At Magnolia, we will always offer deployment flexibility. We care more about supporting the business and cloud strategy of our customers than maintaining the purity of any particular cloud deployment approach.
Development culture
Similarly, the MACH requirement of using microservices everywhere presents challenges to many established businesses. And anyway, for many use cases microservices just aren’t the most practical way to build. They would require many organizations to undergo a cultural shift, effectively attempting to transform themselves into a software vendor that has access to deep architectural and development resources throughout a project lifecycle.
Even Amazon - with all of its resources and deep commitment to the MACH Alliance - has switched away from microservices for some use cases.

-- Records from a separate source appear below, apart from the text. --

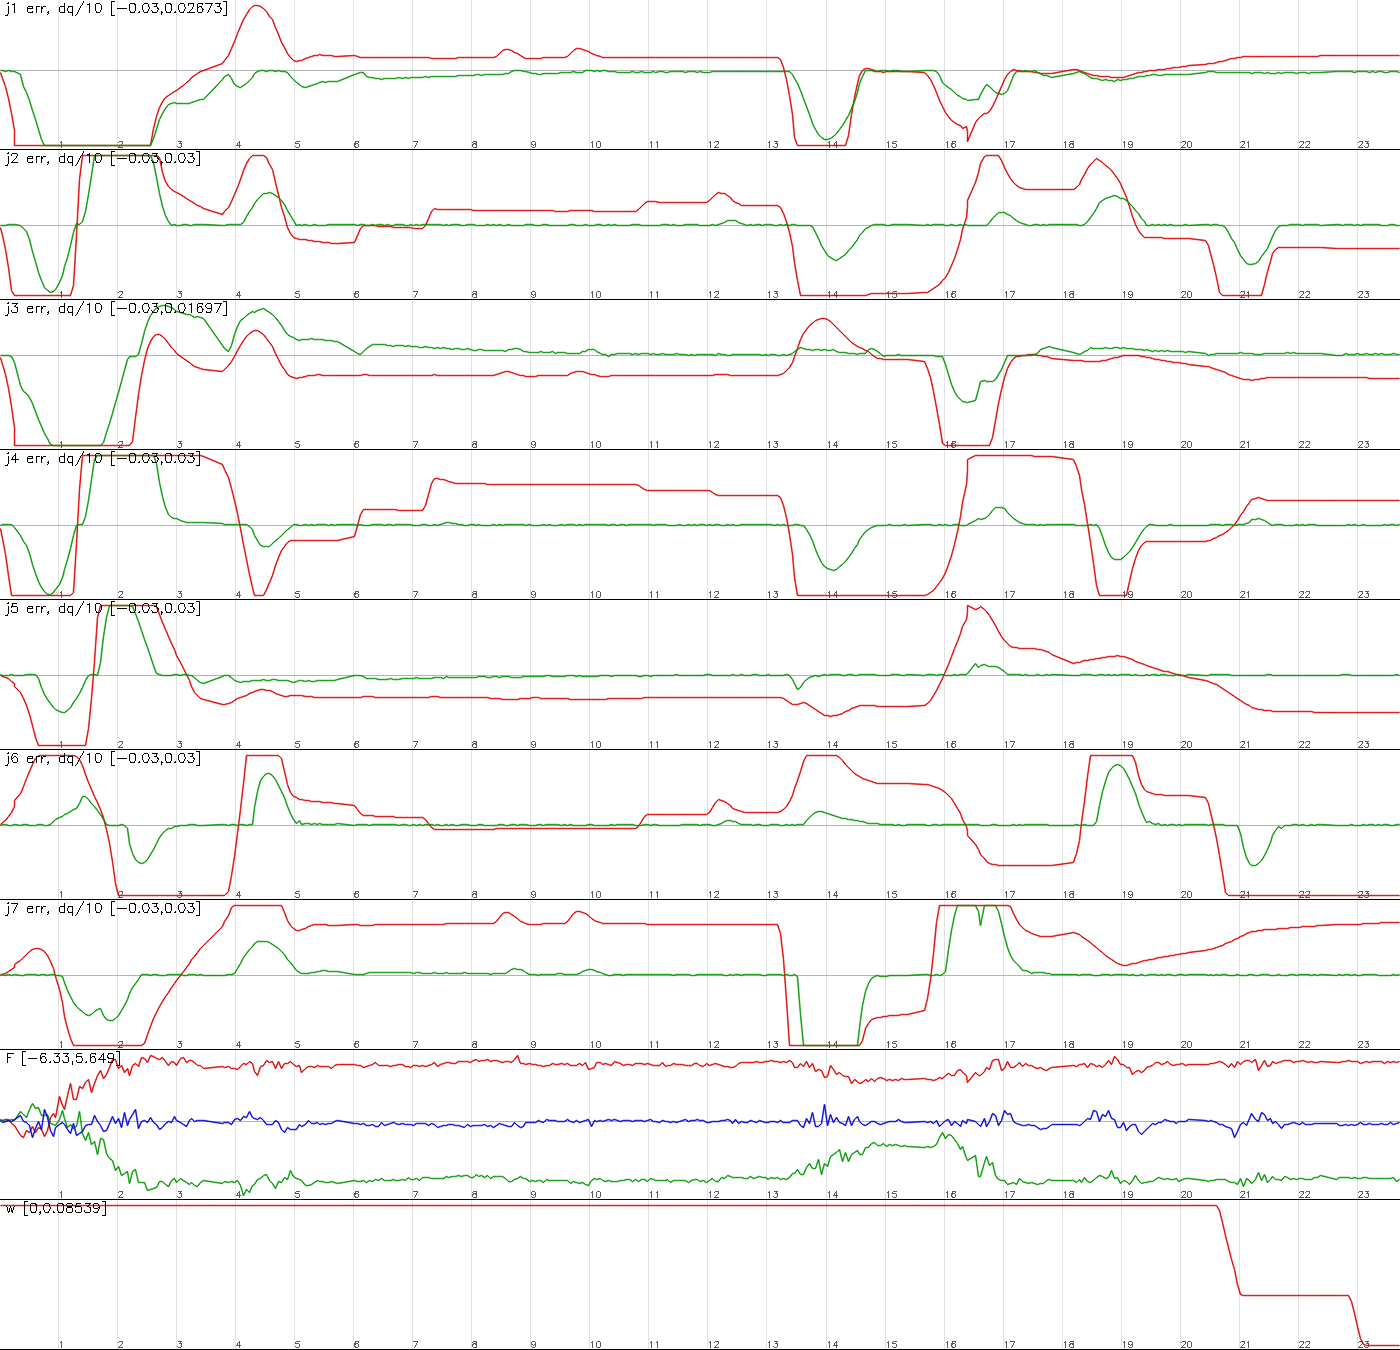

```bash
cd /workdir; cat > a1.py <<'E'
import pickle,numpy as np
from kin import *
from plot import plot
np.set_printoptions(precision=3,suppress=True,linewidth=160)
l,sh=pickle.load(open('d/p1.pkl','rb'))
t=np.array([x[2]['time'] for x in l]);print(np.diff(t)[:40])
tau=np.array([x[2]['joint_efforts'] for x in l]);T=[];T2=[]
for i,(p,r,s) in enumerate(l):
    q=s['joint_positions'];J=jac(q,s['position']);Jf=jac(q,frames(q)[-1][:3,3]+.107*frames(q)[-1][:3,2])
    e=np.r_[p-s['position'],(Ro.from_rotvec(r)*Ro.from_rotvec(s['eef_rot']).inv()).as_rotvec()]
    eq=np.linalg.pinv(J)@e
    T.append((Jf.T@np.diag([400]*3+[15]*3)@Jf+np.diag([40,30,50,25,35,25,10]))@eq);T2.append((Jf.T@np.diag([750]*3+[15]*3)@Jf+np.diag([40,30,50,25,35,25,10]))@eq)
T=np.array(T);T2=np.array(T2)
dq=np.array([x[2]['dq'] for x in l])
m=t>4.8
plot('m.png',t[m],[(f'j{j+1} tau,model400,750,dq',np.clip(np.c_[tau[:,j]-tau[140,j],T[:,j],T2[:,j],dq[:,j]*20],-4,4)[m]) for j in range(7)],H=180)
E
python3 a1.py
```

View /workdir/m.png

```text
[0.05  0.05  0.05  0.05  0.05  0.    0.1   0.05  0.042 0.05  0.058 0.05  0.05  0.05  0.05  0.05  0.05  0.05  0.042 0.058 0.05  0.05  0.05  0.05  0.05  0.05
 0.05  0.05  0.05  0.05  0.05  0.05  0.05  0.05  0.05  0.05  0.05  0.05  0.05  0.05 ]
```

We aren’t arguing against microservices as an approach - in fact it’s the default architecture we use across our cloud platform - but we’ve simply found that this approach may not be the right one for many of our customers. They need a development model that will work for them, both in the project phase and in the following years of maintenance & upgrades that will be required as their businesses inevitably evolve.
Balancing developer and authoring experiences
To deliver great digital experiences, it’s essential to provide great tools to both developers and business users. The danger with a developer-led adoption of MACH standards is that there is an assumption that the implied ‘interoperability’ will answer the needs of business users. That belief is fatally flawed in all but the simplest situations.
For example, many MACH tools do their jobs well but are extremely specialized. For marketers, editors, and merchandisers, working across multiple specialized tools can be very challenging. Context switching and dealing with multiple interfaces can sap productivity and lead to more reliance on developers. This results in developers having to spend more time supporting routine publication at the expense of their more strategic projects like feature improvements.
Growing frustrations will be inevitable on both sides, as we currently observe in many enterprise-scale MACH deployments. In contrast to MACH where no single platform is responsible for the overall business user experience across the digital experience, Magnolia takes responsibility for providing a unified authoring environment. The result is that business users can create experiences in one seamless workflow, regardless of content source.
Future
We will continue to work very closely with many MACH Alliance vendors and agencies and highly value our relationships with them and we know that some businesses are happy with their MACH setups. However we also know from experience that an all-or-nothing MACH approach is often not the best one especially for larger established businesses. We will always prioritize a more pragmatic, flexible approach - taking only the best bits of MACH if you will - with a singular focus on delivering long-term digital experience success for our customers. That’s what is powering our growth and what matters far more to us than any particular technology acronym.